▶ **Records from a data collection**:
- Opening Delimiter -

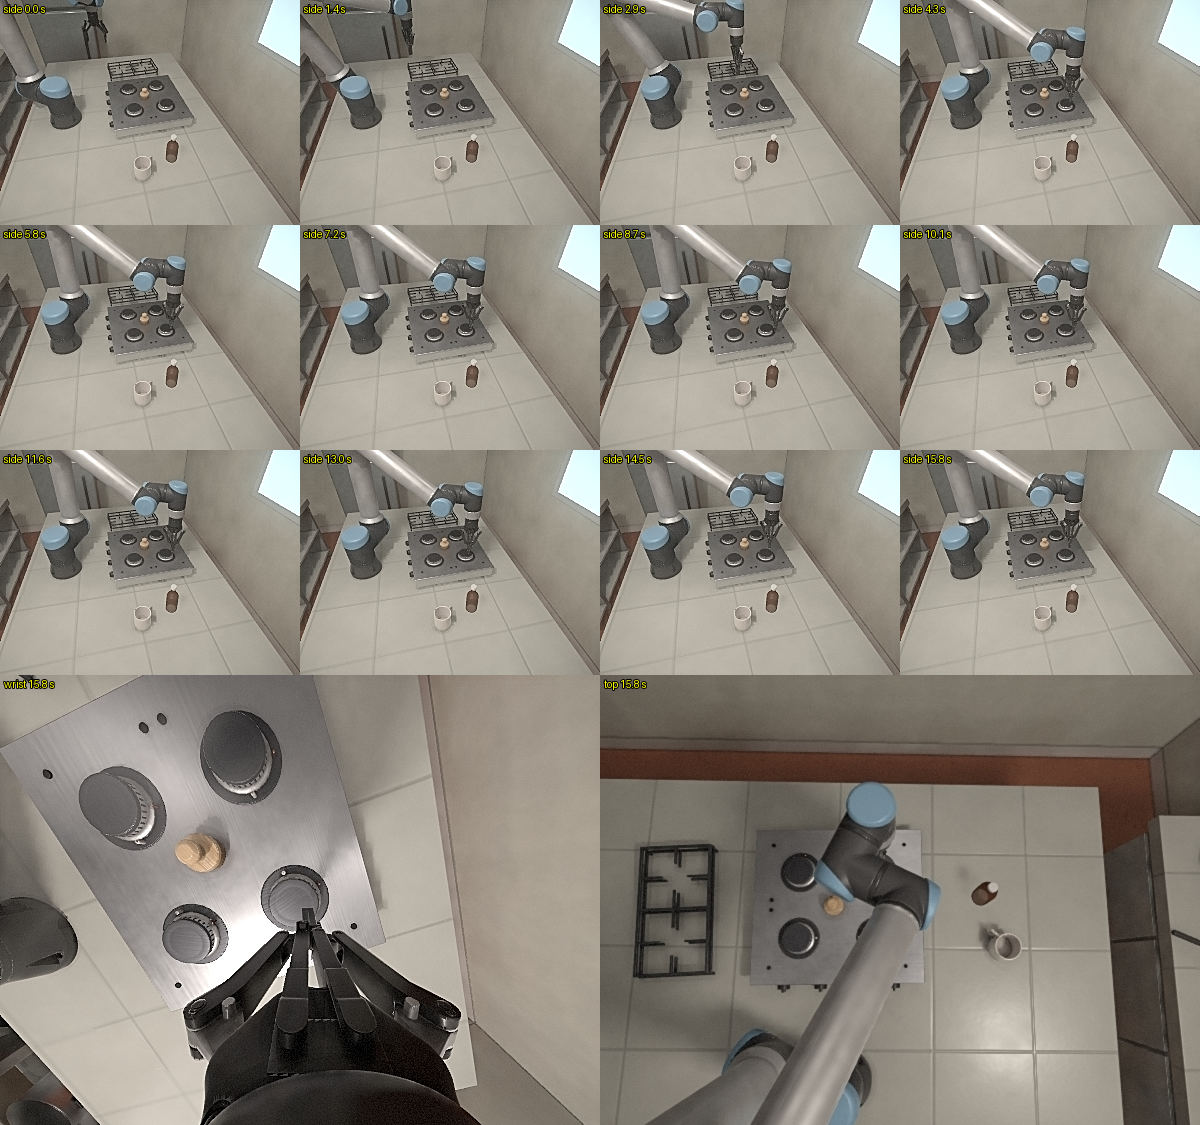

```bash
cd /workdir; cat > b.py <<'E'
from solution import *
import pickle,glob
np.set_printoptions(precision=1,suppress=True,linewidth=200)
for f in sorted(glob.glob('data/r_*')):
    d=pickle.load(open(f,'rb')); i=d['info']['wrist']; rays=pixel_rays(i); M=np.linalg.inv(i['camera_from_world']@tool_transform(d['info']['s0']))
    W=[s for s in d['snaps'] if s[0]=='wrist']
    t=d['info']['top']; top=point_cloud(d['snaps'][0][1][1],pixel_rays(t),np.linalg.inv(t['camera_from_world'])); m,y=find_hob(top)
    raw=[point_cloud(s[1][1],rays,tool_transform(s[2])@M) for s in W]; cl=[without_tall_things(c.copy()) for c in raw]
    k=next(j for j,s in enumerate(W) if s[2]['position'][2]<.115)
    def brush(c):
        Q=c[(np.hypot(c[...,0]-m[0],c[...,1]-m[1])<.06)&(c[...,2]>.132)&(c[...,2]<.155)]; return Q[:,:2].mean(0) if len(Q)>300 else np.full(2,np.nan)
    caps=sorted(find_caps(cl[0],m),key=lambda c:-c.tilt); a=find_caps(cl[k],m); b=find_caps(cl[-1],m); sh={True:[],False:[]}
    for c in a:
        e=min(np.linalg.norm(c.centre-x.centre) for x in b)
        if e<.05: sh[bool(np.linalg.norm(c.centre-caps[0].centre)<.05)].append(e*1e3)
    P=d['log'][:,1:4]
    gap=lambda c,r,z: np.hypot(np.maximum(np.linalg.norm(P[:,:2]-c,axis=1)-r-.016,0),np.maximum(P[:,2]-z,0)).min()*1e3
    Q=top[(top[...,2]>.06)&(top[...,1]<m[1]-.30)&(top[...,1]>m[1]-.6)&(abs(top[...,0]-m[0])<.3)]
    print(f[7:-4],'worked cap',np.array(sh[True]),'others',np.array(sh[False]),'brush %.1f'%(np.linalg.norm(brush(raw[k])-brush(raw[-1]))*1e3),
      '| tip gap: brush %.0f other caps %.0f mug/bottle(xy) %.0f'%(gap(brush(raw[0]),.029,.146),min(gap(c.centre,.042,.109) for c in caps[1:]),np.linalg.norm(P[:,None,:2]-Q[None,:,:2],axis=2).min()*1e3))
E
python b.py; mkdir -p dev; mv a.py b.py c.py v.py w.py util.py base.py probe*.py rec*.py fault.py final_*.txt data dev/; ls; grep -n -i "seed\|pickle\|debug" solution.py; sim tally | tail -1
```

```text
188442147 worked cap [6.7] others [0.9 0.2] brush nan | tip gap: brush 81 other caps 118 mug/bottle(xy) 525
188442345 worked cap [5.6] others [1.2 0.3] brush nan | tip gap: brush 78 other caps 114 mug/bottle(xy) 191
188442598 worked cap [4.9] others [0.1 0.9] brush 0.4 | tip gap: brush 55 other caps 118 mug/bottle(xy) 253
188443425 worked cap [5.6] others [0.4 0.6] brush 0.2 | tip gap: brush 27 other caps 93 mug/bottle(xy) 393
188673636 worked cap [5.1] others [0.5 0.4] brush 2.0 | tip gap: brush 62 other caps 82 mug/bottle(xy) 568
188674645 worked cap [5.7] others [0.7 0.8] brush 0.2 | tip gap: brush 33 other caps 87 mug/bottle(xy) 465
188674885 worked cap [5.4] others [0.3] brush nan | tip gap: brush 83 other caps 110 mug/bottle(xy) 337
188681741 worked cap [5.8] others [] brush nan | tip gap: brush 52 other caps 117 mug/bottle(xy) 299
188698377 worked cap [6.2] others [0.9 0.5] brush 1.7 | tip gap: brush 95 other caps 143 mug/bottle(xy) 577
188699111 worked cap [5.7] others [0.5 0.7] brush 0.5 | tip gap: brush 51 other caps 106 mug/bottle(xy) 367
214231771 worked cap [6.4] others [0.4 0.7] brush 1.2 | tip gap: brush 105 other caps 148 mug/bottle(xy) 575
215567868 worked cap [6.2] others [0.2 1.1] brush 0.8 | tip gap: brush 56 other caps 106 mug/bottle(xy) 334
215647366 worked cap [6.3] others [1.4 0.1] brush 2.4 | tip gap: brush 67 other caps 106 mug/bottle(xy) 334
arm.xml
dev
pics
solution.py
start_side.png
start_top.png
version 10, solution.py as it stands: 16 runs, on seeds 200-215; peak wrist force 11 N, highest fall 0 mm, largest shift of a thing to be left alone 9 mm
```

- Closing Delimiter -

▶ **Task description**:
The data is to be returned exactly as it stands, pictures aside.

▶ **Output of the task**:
```bash
cd /workdir; cat > b.py <<'E'
from solution import *
import pickle,glob
np.set_printoptions(precision=1,suppress=True,linewidth=200)
for f in sorted(glob.glob('data/r_*')):
    d=pickle.load(open(f,'rb')); i=d['info']['wrist']; rays=pixel_rays(i); M=np.linalg.inv(i['camera_from_world']@tool_transform(d['info']['s0']))
    W=[s for s in d['snaps'] if s[0]=='wrist']
    t=d['info']['top']; top=point_cloud(d['snaps'][0][1][1],pixel_rays(t),np.linalg.inv(t['camera_from_world'])); m,y=find_hob(top)
    raw=[point_cloud(s[1][1],rays,tool_transform(s[2])@M) for s in W]; cl=[without_tall_things(c.copy()) for c in raw]
    k=next(j for j,s in enumerate(W) if s[2]['position'][2]<.115)
    def brush(c):
        Q=c[(np.hypot(c[...,0]-m[0],c[...,1]-m[1])<.06)&(c[...,2]>.132)&(c[...,2]<.155)]; return Q[:,:2].mean(0) if len(Q)>300 else np.full(2,np.nan)
    caps=sorted(find_caps(cl[0],m),key=lambda c:-c.tilt); a=find_caps(cl[k],m); b=find_caps(cl[-1],m); sh={True:[],False:[]}
    for c in a:
        e=min(np.linalg.norm(c.centre-x.centre) for x in b)
        if e<.05: sh[bool(np.linalg.norm(c.centre-caps[0].centre)<.05)].append(e*1e3)
    P=d['log'][:,1:4]
    gap=lambda c,r,z: np.hypot(np.maximum(np.linalg.norm(P[:,:2]-c,axis=1)-r-.016,0),np.maximum(P[:,2]-z,0)).min()*1e3
    Q=top[(top[...,2]>.06)&(top[...,1]<m[1]-.30)&(top[...,1]>m[1]-.6)&(abs(top[...,0]-m[0])<.3)]
    print(f[7:-4],'worked cap',np.array(sh[True]),'others',np.array(sh[False]),'brush %.1f'%(np.linalg.norm(brush(raw[k])-brush(raw[-1]))*1e3),
      '| tip gap: brush %.0f other caps %.0f mug/bottle(xy) %.0f'%(gap(brush(raw[0]),.029,.146),min(gap(c.centre,.042,.109) for c in caps[1:]),np.linalg.norm(P[:,None,:2]-Q[None,:,:2],axis=2).min()*1e3))
E
python b.py; mkdir -p dev; mv a.py b.py c.py v.py w.py util.py base.py probe*.py rec*.py fault.py final_*.txt data dev/; ls; grep -n -i "seed\|pickle\|debug" solution.py; sim tally | tail -1
```

```text
188442147 worked cap [6.7] others [0.9 0.2] brush nan | tip gap: brush 81 other caps 118 mug/bottle(xy) 525
188442345 worked cap [5.6] others [1.2 0.3] brush nan | tip gap: brush 78 other caps 114 mug/bottle(xy) 191
188442598 worked cap [4.9] others [0.1 0.9] brush 0.4 | tip gap: brush 55 other caps 118 mug/bottle(xy) 253
188443425 worked cap [5.6] others [0.4 0.6] brush 0.2 | tip gap: brush 27 other caps 93 mug/bottle(xy) 393
188673636 worked cap [5.1] others [0.5 0.4] brush 2.0 | tip gap: brush 62 other caps 82 mug/bottle(xy) 568
188674645 worked cap [5.7] others [0.7 0.8] brush 0.2 | tip gap: brush 33 other caps 87 mug/bottle(xy) 465
188674885 worked cap [5.4] others [0.3] brush nan | tip gap: brush 83 other caps 110 mug/bottle(xy) 337
188681741 worked cap [5.8] others [] brush nan | tip gap: brush 52 other caps 117 mug/bottle(xy) 299
188698377 worked cap [6.2] others [0.9 0.5] brush 1.7 | tip gap: brush 95 other caps 143 mug/bottle(xy) 577
188699111 worked cap [5.7] others [0.5 0.7] brush 0.5 | tip gap: brush 51 other caps 106 mug/bottle(xy) 367
214231771 worked cap [6.4] others [0.4 0.7] brush 1.2 | tip gap: brush 105 other caps 148 mug/bottle(xy) 575
215567868 worked cap [6.2] others [0.2 1.1] brush 0.8 | tip gap: brush 56 other caps 106 mug/bottle(xy) 334
215647366 worked cap [6.3] others [1.4 0.1] brush 2.4 | tip gap: brush 67 other caps 106 mug/bottle(xy) 334
arm.xml
dev
pics
solution.py
start_side.png
start_top.png
version 10, solution.py as it stands: 16 runs, on seeds 200-215; peak wrist force 11 N, highest fall 0 mm, largest shift of a thing to be left alone 9 mm
```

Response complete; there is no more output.